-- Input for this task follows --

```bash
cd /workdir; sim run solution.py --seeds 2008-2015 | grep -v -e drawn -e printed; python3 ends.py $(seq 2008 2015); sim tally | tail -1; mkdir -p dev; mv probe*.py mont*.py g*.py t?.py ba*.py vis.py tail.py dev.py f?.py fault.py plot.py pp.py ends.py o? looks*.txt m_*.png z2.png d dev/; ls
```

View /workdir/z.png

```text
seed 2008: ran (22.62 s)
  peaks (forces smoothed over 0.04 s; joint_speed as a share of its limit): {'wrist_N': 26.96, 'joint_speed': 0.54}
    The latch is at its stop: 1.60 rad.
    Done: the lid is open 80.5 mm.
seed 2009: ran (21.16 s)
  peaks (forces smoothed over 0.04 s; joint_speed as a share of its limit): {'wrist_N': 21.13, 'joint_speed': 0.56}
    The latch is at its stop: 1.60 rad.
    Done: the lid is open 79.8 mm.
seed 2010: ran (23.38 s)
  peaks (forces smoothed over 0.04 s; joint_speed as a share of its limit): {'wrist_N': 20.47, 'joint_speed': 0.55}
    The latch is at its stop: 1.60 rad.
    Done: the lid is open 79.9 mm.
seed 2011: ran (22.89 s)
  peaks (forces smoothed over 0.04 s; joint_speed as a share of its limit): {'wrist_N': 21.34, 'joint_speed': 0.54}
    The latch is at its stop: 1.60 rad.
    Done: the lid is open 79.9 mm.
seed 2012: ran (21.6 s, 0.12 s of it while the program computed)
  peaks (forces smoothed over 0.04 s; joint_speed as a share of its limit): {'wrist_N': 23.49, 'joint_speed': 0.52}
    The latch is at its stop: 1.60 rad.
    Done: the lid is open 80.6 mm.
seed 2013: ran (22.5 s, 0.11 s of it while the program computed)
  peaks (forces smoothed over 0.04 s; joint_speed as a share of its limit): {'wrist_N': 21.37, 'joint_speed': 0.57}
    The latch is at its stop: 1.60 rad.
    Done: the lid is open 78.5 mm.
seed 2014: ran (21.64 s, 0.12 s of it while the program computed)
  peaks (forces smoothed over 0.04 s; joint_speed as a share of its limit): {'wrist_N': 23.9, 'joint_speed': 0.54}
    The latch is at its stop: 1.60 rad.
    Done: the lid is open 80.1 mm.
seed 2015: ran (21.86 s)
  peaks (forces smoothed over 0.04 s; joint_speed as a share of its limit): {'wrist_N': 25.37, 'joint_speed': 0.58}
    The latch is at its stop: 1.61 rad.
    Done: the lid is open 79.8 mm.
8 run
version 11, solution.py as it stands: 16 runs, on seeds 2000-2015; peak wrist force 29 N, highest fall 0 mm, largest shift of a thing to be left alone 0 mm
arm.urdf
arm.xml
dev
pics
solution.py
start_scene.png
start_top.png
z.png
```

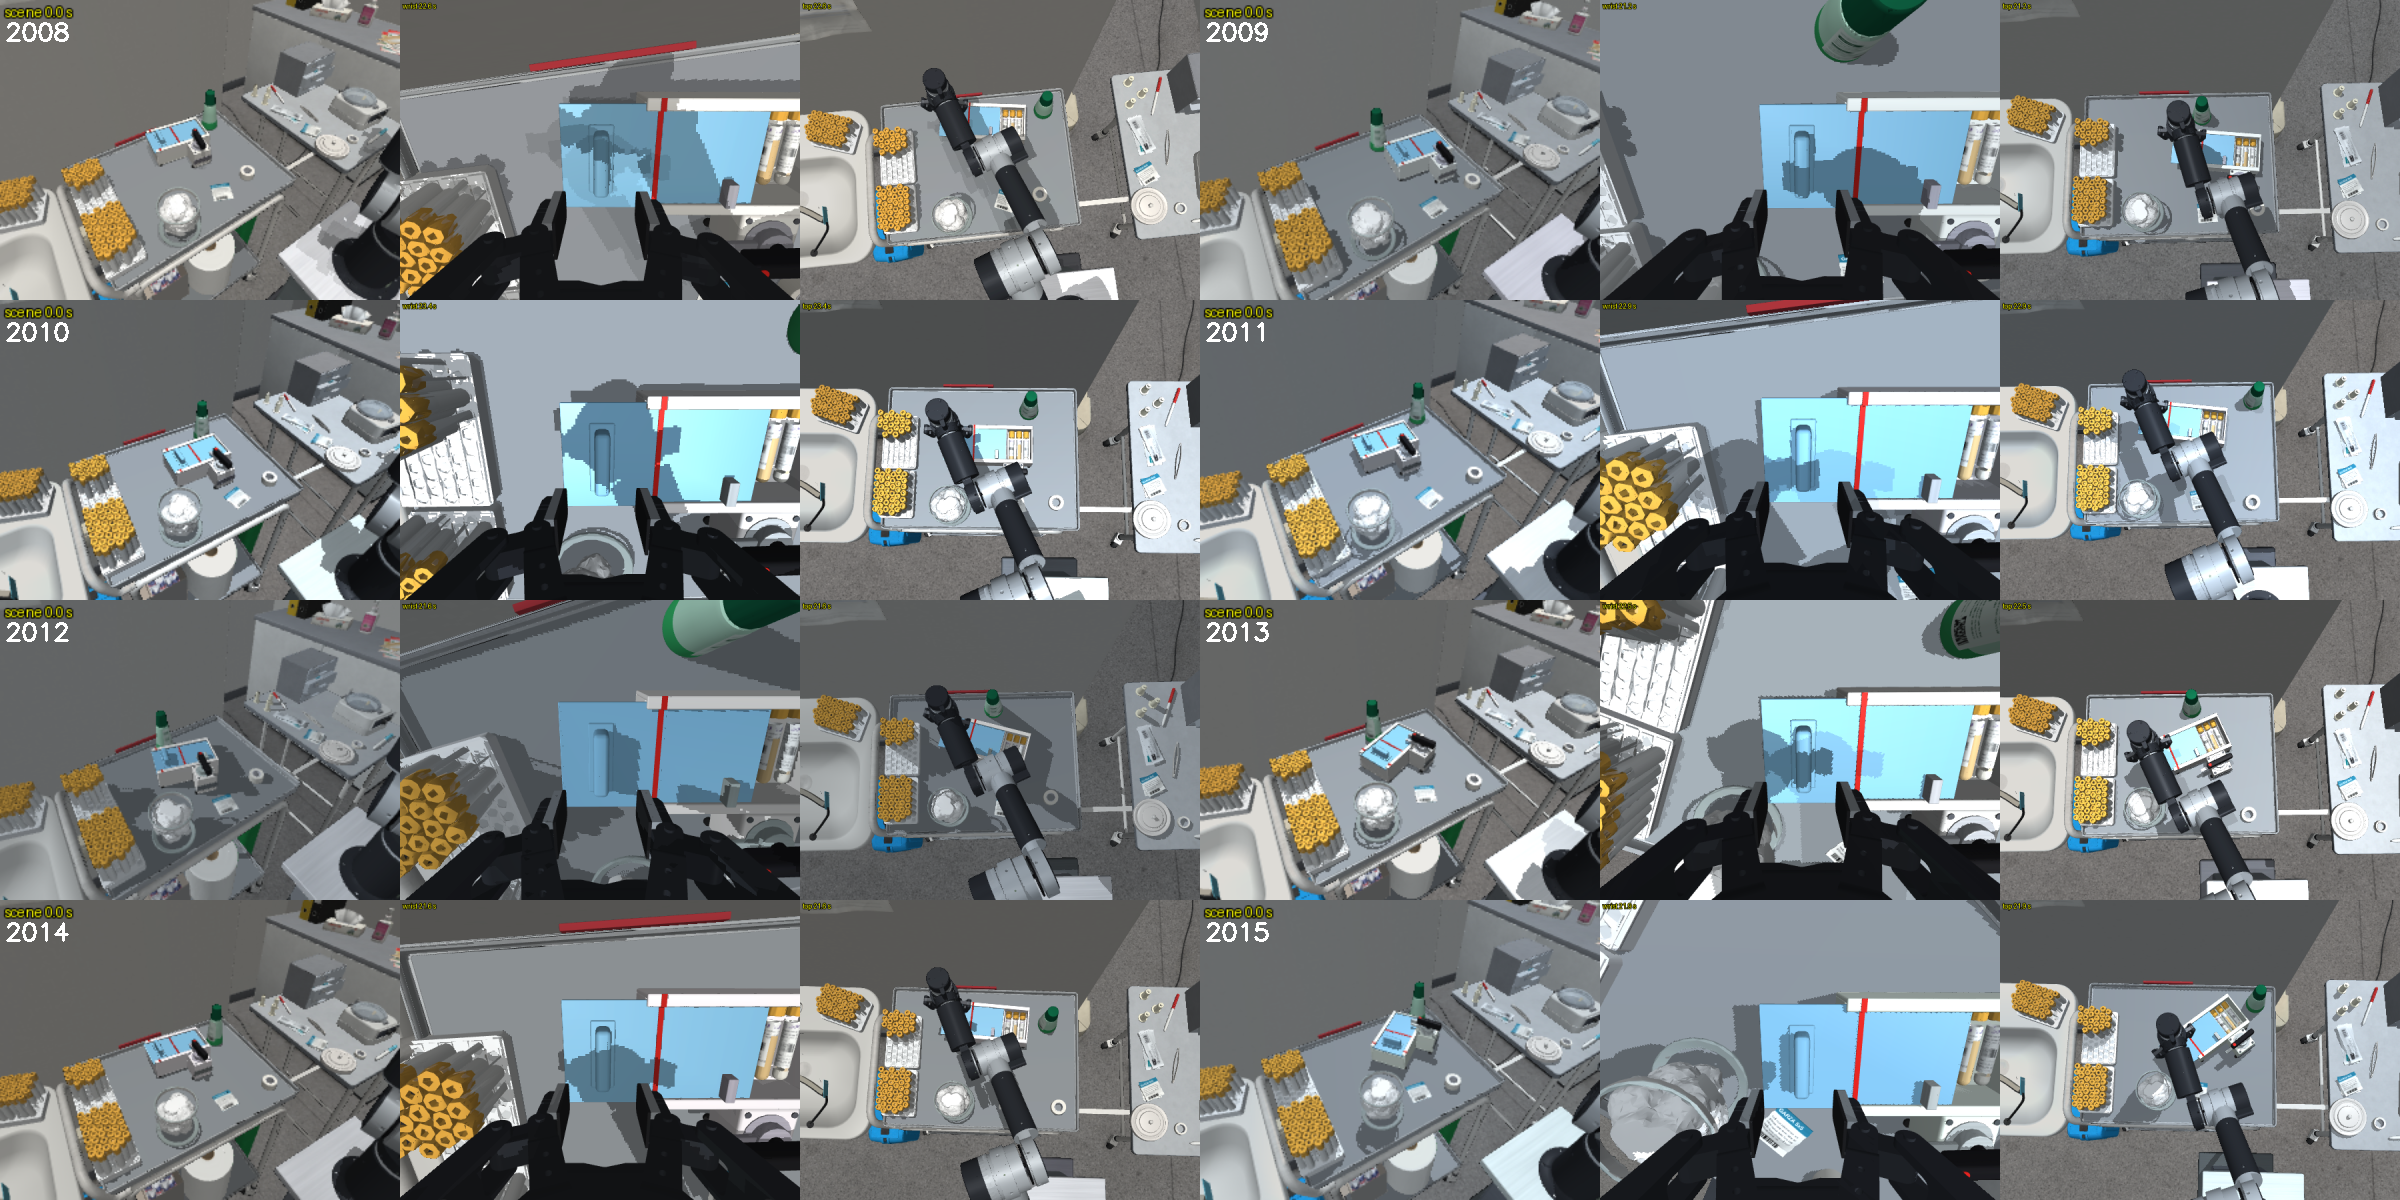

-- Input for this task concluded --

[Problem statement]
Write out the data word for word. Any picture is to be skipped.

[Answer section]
```bash
cd /workdir; sim run solution.py --seeds 2008-2015 | grep -v -e drawn -e printed; python3 ends.py $(seq 2008 2015); sim tally | tail -1; mkdir -p dev; mv probe*.py mont*.py g*.py t?.py ba*.py vis.py tail.py dev.py f?.py fault.py plot.py pp.py ends.py o? looks*.txt m_*.png z2.png d dev/; ls
```

View /workdir/z.png

```text
seed 2008: ran (22.62 s)
  peaks (forces smoothed over 0.04 s; joint_speed as a share of its limit): {'wrist_N': 26.96, 'joint_speed': 0.54}
    The latch is at its stop: 1.60 rad.
    Done: the lid is open 80.5 mm.
seed 2009: ran (21.16 s)
  peaks (forces smoothed over 0.04 s; joint_speed as a share of its limit): {'wrist_N': 21.13, 'joint_speed': 0.56}
    The latch is at its stop: 1.60 rad.
    Done: the lid is open 79.8 mm.
seed 2010: ran (23.38 s)
  peaks (forces smoothed over 0.04 s; joint_speed as a share of its limit): {'wrist_N': 20.47, 'joint_speed': 0.55}
    The latch is at its stop: 1.60 rad.
    Done: the lid is open 79.9 mm.
seed 2011: ran (22.89 s)
  peaks (forces smoothed over 0.04 s; joint_speed as a share of its limit): {'wrist_N': 21.34, 'joint_speed': 0.54}
    The latch is at its stop: 1.60 rad.
    Done: the lid is open 79.9 mm.
seed 2012: ran (21.6 s, 0.12 s of it while the program computed)
  peaks (forces smoothed over 0.04 s; joint_speed as a share of its limit): {'wrist_N': 23.49, 'joint_speed': 0.52}
    The latch is at its stop: 1.60 rad.
    Done: the lid is open 80.6 mm.
seed 2013: ran (22.5 s, 0.11 s of it while the program computed)
  peaks (forces smoothed over 0.04 s; joint_speed as a share of its limit): {'wrist_N': 21.37, 'joint_speed': 0.57}
    The latch is at its stop: 1.60 rad.
    Done: the lid is open 78.5 mm.
seed 2014: ran (21.64 s, 0.12 s of it while the program computed)
  peaks (forces smoothed over 0.04 s; joint_speed as a share of its limit): {'wrist_N': 23.9, 'joint_speed': 0.54}
    The latch is at its stop: 1.60 rad.
    Done: the lid is open 80.1 mm.
seed 2015: ran (21.86 s)
  peaks (forces smoothed over 0.04 s; joint_speed as a share of its limit): {'wrist_N': 25.37, 'joint_speed': 0.58}
    The latch is at its stop: 1.61 rad.
    Done: the lid is open 79.8 mm.
8 run
version 11, solution.py as it stands: 16 runs, on seeds 2000-2015; peak wrist force 29 N, highest fall 0 mm, largest shift of a thing to be left alone 0 mm
arm.urdf
arm.xml
dev
pics
solution.py
start_scene.png
start_top.png
z.png
```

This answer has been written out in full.